From the Worldwide Faith News archives www.wfn.org


LWF President calls grace 'the supreme form of justice'


From FRANK_IMHOFF.parti@ecunet.org (FRANK IMHOFF)
Date 09 Jun 1998 16:39:27

LWF COUNCIL
Press Release No. 01/98

LWF President calls grace  the supreme form of justice'

GENEVA, 8 June 1998 (lwi) - The message of justification is not only a
theological concept, Lutheran World Federation (LWF) President Christian
Krause told members of the LWF Council, but it also has a social dimension.
"The supreme form of justice is grace," he said in his presidential address
at the beginning of the new council s meeting here June 8-17.

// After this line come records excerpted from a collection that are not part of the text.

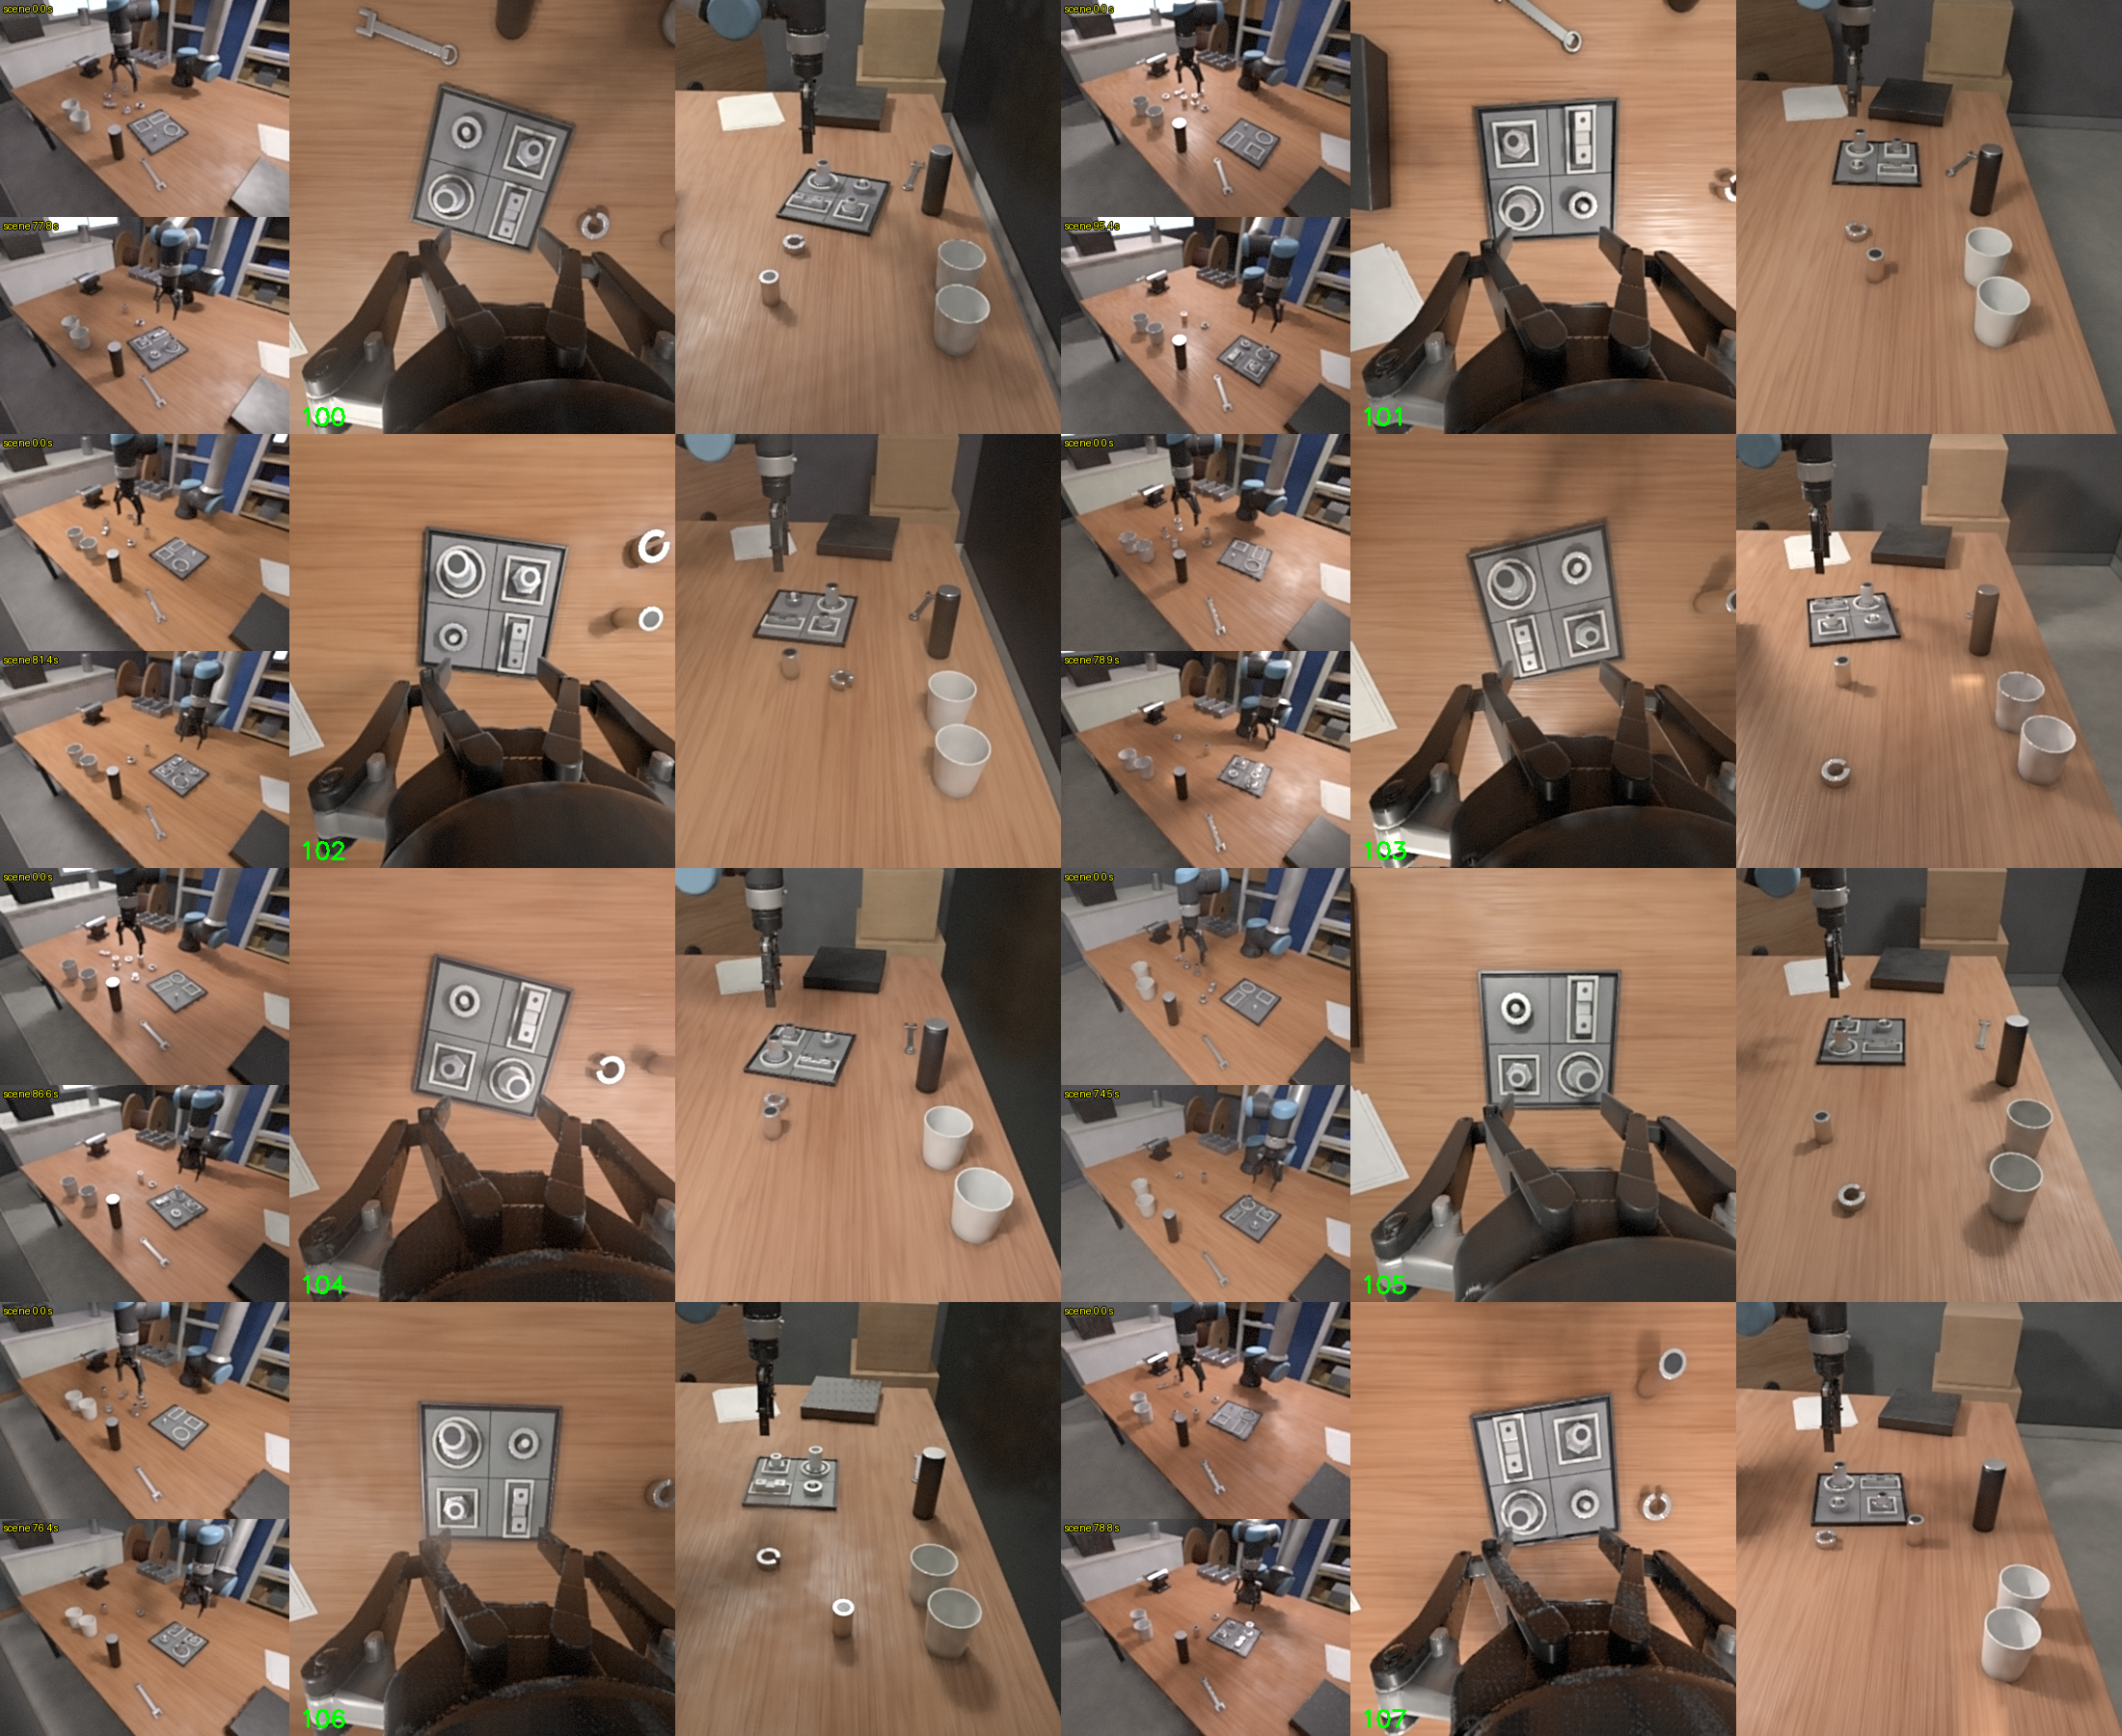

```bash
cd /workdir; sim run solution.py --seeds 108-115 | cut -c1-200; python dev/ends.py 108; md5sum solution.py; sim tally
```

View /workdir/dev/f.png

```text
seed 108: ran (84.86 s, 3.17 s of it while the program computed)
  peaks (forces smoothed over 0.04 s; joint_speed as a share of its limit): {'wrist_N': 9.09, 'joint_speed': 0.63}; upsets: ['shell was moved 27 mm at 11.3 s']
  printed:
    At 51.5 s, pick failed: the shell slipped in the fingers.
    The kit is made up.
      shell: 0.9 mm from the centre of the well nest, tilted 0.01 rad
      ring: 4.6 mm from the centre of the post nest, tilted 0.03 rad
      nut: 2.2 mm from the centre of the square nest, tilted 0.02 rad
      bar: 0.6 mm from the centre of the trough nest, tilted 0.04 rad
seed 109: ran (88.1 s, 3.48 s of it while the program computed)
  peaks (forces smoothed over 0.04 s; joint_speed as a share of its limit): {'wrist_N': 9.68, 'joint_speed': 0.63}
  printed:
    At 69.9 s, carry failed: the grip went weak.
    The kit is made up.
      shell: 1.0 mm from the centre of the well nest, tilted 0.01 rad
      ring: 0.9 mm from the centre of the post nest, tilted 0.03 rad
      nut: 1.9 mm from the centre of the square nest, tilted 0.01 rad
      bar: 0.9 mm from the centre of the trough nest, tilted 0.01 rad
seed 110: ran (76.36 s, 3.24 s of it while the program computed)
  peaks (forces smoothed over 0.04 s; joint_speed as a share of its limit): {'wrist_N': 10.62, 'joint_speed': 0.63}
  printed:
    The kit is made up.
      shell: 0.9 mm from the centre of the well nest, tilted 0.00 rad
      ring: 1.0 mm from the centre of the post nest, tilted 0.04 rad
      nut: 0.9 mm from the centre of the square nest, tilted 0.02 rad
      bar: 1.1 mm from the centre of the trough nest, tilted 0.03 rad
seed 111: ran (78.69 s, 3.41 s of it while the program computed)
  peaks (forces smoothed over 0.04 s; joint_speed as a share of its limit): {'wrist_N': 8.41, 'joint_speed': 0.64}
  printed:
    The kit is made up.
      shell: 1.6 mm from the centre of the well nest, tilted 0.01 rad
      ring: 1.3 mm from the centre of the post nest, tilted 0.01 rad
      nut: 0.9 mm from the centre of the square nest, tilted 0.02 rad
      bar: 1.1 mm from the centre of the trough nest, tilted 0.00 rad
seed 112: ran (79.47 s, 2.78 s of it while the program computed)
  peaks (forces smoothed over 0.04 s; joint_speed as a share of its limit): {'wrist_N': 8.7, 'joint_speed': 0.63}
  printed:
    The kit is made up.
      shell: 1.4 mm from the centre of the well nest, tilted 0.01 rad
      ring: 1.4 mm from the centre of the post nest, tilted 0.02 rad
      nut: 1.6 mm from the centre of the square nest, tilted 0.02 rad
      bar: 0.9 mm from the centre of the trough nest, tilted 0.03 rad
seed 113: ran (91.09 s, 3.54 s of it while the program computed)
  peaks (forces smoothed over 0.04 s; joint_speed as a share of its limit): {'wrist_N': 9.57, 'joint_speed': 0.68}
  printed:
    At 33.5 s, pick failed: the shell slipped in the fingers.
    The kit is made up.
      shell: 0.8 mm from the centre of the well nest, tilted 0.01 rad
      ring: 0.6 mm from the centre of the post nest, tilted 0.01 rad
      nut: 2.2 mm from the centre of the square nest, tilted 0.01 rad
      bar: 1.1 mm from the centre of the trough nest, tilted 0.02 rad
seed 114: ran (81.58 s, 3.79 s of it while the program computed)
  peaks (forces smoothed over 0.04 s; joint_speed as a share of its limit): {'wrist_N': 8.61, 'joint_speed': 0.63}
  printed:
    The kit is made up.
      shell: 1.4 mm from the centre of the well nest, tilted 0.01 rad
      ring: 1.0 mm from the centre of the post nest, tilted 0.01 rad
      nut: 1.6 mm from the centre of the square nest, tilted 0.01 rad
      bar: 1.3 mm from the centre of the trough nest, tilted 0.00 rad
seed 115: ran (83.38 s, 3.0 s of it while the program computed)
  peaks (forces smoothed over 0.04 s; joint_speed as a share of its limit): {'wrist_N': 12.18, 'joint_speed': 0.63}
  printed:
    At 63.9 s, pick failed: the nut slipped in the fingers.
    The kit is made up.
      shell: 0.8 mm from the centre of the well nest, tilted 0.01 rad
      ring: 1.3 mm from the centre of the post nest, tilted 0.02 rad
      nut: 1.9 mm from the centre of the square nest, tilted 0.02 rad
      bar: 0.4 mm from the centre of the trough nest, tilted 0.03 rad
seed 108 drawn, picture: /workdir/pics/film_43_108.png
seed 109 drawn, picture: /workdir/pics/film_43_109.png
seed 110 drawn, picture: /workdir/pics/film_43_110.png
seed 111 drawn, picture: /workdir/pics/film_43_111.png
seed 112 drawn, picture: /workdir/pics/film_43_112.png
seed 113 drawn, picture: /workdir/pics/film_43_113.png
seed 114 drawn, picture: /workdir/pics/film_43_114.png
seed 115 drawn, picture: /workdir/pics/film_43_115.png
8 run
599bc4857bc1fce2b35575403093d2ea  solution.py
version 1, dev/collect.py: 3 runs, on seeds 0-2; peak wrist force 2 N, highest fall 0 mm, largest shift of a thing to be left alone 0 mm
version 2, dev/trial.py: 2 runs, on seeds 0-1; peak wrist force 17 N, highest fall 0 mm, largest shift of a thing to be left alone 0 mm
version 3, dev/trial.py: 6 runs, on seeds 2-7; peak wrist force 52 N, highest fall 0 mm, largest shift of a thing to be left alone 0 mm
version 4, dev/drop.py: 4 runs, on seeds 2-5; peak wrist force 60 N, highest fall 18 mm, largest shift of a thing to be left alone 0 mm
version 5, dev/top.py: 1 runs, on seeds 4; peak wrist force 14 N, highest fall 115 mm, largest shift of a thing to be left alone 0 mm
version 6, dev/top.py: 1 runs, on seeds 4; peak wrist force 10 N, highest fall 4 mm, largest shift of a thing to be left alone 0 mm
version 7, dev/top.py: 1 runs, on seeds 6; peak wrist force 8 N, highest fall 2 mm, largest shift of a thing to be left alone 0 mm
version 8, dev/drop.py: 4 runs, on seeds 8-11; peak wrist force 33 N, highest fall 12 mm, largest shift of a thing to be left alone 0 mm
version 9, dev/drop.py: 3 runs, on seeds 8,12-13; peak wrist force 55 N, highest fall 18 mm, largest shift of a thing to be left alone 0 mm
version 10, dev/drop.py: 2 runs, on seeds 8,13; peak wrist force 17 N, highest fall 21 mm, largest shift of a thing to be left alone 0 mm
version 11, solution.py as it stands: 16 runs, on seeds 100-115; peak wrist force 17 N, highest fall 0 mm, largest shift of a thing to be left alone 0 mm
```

Krause, who is bishop of the Evangelical Lutheran Church in Brunswick, tied
together the debate on the Joint Declaration on the Doctrine of
Justification with the Roman Catholic Church and social concerns he
encountered in recent visits to Latin America and the Middle East. The LWF
Council is expected to vote on acceptance of the Joint Declaration next
week after studying the responses of LWF member churches.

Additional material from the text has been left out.